Padang, Indonesia . EFE. El Gobierno de Indonesia estimó hoy que cerca de 3.000 personas están sepultadas bajo los edificios destruidos por el seísmo de 7,6 grados en la escala abierta de Richter que sacudió hace dos días la isla de Sumatra.
Fuentes del centro de crisis del Ministerio de Sanidad indicaron que además hay 715 muertos y 2.400 heridos, aunque los datos de la ONU ya van por 1.100 víctimas mortales.
Al menos 20.000 edificios se han hundido o se encuentran dañados en Padang, la capital de la provincia de Sumatra Occidental, y sus alrededores.

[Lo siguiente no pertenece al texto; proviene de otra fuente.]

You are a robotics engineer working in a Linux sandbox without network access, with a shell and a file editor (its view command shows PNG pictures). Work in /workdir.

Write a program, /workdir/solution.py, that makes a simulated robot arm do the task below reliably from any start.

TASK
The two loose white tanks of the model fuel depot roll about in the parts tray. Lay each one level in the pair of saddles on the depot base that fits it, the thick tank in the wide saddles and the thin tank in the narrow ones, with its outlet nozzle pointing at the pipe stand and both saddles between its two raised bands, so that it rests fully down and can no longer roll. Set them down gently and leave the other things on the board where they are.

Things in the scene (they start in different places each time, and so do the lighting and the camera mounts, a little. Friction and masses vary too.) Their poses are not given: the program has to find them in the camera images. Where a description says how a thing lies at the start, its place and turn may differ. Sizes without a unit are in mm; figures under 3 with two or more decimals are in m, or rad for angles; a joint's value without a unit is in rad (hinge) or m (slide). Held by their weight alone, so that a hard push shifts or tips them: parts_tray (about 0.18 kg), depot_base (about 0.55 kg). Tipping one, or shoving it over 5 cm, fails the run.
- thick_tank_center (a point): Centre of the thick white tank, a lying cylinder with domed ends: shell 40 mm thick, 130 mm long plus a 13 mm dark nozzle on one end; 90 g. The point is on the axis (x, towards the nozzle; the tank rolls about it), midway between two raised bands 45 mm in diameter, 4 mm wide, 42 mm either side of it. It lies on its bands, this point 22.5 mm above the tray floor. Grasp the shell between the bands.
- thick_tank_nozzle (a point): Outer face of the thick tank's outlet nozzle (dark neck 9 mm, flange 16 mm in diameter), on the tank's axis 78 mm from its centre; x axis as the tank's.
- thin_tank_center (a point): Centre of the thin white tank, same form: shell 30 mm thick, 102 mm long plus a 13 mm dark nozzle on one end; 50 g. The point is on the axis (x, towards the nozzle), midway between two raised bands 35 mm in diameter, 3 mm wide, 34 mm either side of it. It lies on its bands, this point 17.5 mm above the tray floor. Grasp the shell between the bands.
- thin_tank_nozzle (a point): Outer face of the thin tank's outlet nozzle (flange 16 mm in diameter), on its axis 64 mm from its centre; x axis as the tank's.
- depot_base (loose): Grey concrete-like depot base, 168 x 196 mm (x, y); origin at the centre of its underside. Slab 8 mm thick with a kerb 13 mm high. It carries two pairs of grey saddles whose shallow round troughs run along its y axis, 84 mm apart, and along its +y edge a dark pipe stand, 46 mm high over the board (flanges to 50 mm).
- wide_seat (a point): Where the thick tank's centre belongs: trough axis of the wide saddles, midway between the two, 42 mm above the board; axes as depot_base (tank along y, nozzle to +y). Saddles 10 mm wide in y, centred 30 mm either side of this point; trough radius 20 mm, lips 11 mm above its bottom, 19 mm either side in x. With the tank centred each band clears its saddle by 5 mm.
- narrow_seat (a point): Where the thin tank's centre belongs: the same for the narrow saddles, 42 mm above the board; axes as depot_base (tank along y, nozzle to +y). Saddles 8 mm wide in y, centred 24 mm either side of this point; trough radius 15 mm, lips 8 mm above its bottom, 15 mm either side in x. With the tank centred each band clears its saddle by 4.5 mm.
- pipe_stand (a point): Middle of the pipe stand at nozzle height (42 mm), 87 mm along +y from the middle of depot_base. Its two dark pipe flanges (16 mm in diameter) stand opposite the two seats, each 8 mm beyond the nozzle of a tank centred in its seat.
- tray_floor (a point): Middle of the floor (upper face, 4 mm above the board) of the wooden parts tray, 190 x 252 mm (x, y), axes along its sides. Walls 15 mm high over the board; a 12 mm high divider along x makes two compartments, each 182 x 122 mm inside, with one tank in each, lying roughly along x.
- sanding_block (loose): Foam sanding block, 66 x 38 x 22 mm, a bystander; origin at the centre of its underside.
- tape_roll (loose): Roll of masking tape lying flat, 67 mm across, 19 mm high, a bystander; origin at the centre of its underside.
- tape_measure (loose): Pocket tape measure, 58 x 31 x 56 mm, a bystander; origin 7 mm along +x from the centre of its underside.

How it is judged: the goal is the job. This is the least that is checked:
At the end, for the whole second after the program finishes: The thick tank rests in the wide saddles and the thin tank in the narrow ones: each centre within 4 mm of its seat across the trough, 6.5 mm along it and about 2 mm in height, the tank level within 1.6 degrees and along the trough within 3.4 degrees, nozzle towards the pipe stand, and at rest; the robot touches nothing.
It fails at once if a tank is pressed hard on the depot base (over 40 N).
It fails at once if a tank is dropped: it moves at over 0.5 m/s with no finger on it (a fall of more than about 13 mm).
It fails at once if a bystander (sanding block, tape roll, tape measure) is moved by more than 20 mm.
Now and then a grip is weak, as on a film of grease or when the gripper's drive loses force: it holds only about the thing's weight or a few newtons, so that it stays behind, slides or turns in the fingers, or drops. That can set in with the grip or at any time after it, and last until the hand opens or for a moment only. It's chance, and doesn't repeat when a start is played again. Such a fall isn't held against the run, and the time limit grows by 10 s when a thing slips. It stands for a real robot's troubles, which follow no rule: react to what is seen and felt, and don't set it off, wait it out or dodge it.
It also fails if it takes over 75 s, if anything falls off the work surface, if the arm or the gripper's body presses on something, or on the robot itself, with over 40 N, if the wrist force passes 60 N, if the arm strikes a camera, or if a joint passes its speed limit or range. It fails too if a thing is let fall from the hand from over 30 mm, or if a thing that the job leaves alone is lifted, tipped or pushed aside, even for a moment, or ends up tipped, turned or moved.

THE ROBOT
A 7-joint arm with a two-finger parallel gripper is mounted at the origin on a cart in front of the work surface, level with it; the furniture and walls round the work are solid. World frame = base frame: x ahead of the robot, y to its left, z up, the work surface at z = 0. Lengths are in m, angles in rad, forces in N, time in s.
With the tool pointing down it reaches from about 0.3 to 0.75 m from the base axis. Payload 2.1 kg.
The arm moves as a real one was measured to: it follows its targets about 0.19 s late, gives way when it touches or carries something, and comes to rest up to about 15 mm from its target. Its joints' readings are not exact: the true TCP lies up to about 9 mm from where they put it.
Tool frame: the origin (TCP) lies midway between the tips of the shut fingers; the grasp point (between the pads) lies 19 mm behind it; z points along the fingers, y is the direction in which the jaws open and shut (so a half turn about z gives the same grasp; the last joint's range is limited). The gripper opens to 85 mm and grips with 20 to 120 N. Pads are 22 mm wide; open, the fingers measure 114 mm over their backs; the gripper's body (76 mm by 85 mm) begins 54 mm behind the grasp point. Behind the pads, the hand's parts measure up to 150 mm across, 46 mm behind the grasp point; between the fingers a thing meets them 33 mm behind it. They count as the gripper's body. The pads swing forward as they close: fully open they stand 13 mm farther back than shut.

Los equipos de salvamento trabajan en la búsqueda de desaparecidos, y en la atención de damnificados y el desescombro, mientras que la ayuda desde el exterior, Yakarta y otras provincias empieza a fluir hacia las zonas afectadas.
Las ruinas del hotel Ambacang, un edificio de seis plantas construido en la época colonial holandesa, es el lugar de Padang donde se concentran gran parte de las tareas de rescate, que los socorristas llevan a cabo con la ayuda de dos excavadoras. Las columnas del segundo piso fallaron y todo el edificio se derrumbó. Hoy hemos conseguido recuperar los tres primeros cadáveres, pero creemos que quedan otras ochenta personas dentro, explicó a Efe Zull Hendry, miembro del equipo de respuesta rápida del Ministerio de Sanidad. Vamos a seguir retirando escombros hasta que quede todo limpio, pero ya casi es imposible que encontremos a gente con vida, añadió. Detrás del cordón de seguridad, decenas de vecinos, entre ellos familiares de las personas sepultadas, observan en silencio el penoso avance de las tareas de rescate. Yo no pienso moverme de aquí hasta que encontremos a mi padre, aseguró el joven indonesio Saharo junto a su familia.
La prioridad de las autoridades, dos días después del seísmo, es localizar a cientos de personas desaparecidas.